Partout, le sol est tellement sale qu'à chaque pas, on se demande si nos semelles ne vont pas s'arracher. Le salon, idem ! Les potes de l'orga squattent les canapés et pour se joindre à la soirée, faudrait qu'on se pose par terre ce qui est impossible vu l'état ! On restera debout... De toute façon, les gens sont passablement saouls (certains d'entre nous aussi, bien sûr) et on sent bien que la communication commence à être laborieuse. On fait bonne figure un moment puis on prétexte la fatigue pour rejoindre la chambre et dormir. Sauf un, Mathieu ! Une fois lancé, il est inarrêtable ! Du coup, on l'a abandonné là et je ne me rappelle plus comment il finira sa « nuit ». Faudra que je lui redemande. (Mise à jour : « il s'est pointé dans le van au petit matin en chantant du Tool très fort alors qu'on ne dormait pas si mal... »). On traverse donc un petit jardin vers ce qui est censé être notre chambre. Jardin dans lequel ils font, je pense, une collection de sacs poubelles qu'ils jettent depuis les fenêtres de la maison. On atterrit en fait dans une sorte de remise où tout ce qui pouvait être stocké l'était. Une odeur de renfermé digne d'un placard à chaussures oublié doublée à celle de la moisissure nous accueille et comme pour le reste de la maison ,c'est dégueulasse. C'est con, ça aurait pu être « cosy » si ça avait été aménagé... On ne sera finalement que deux à tenter de dormir dans cette pièce, les autres sont finalement partis se coucher dans le van. Ils ont mieux dormi que nous.
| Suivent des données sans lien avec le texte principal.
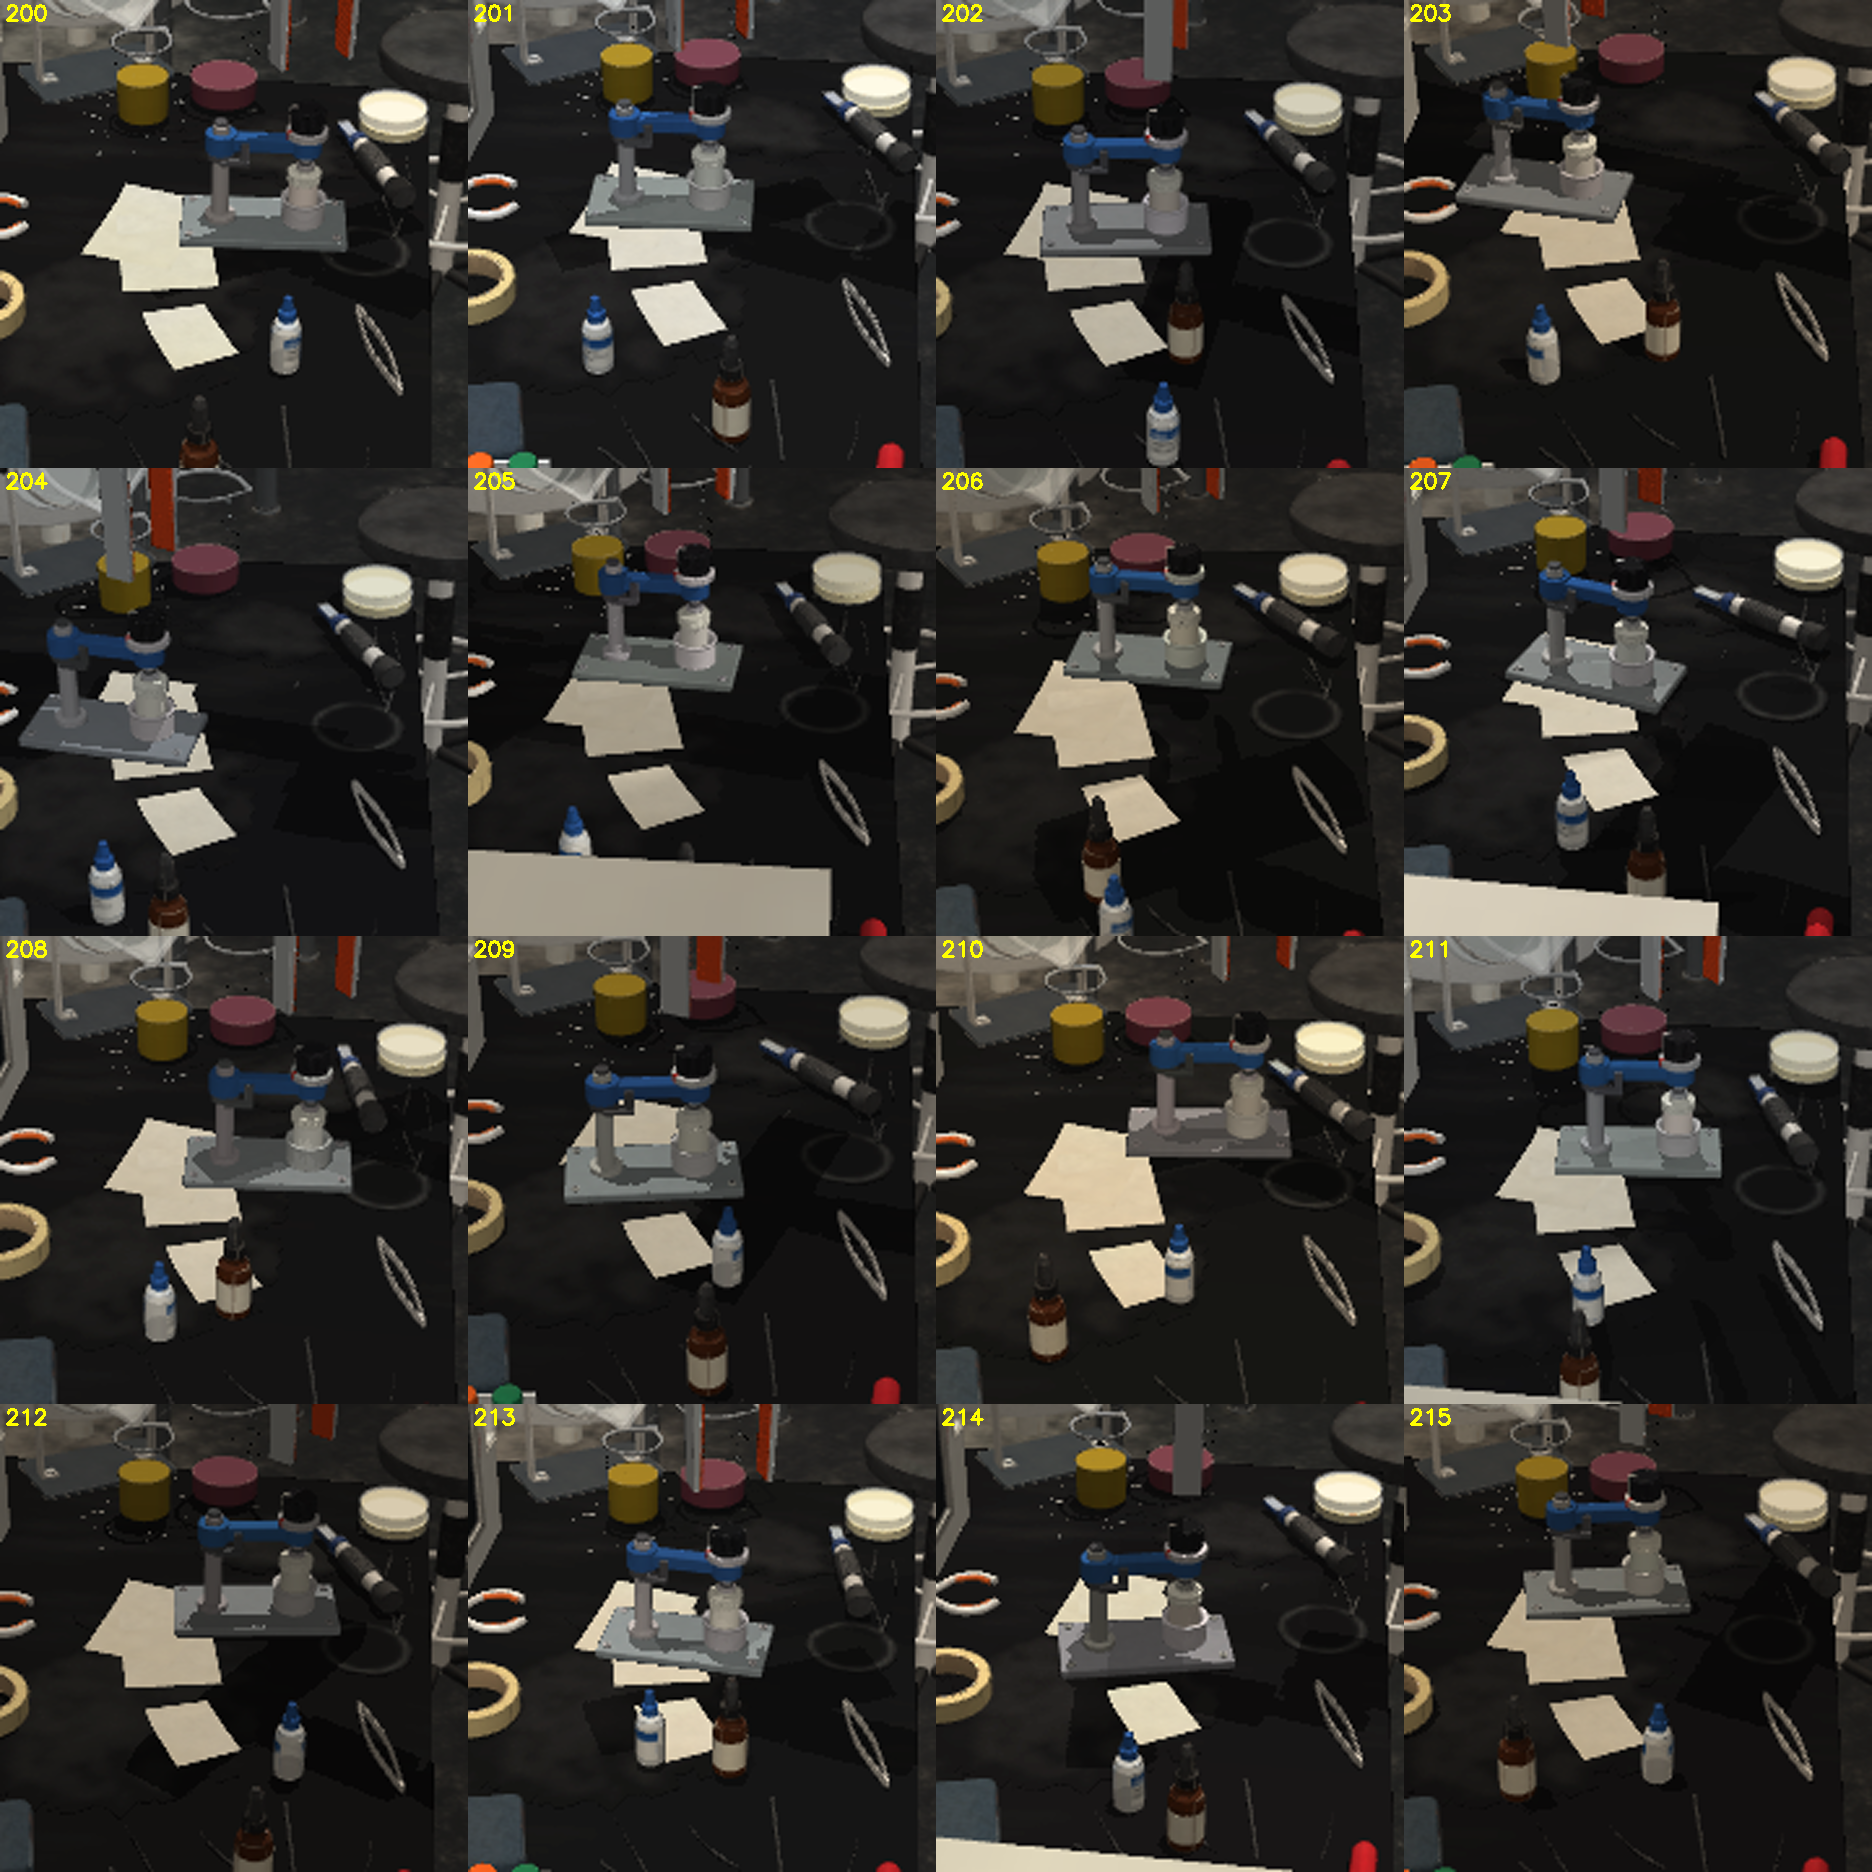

Le matin se pointe et nos hôtes dorment encore (on ne les reverra pas d'ailleurs). On décide de quand même prendre une petite douche avant de quitter les lieux et aller prendre un petit-déj' dans un endroit où on ne risque pas de manger des fourmis (au mieux) ou chopper une maladie quelconque en posant nos lèvres sur une tasse ! Bien sûr, la salle de bain est dans un état identique au reste de la maison excepté le sol qui ne colle pas. Lui serait plutôt du genre à accueillir des organismes vivants microscopiques qui adorent les endroits humides. Chacun tentera de trouver une technique pour éviter la contamination (comme ne pas se laver par exemple). Perso, j'avais mes tongs. Lors du traditionnel passage aux WC d'avant départ, un membre du groupe sort et s’écrit : « Putain, le temps de faire ce que j'avais à faire, je me suis retrouvé avec une limace au cul ! » C'était la conclusion de ce récit. Merci !
Dessin par Renard, merci à lui !
Etienne (Guitare - Zapruder)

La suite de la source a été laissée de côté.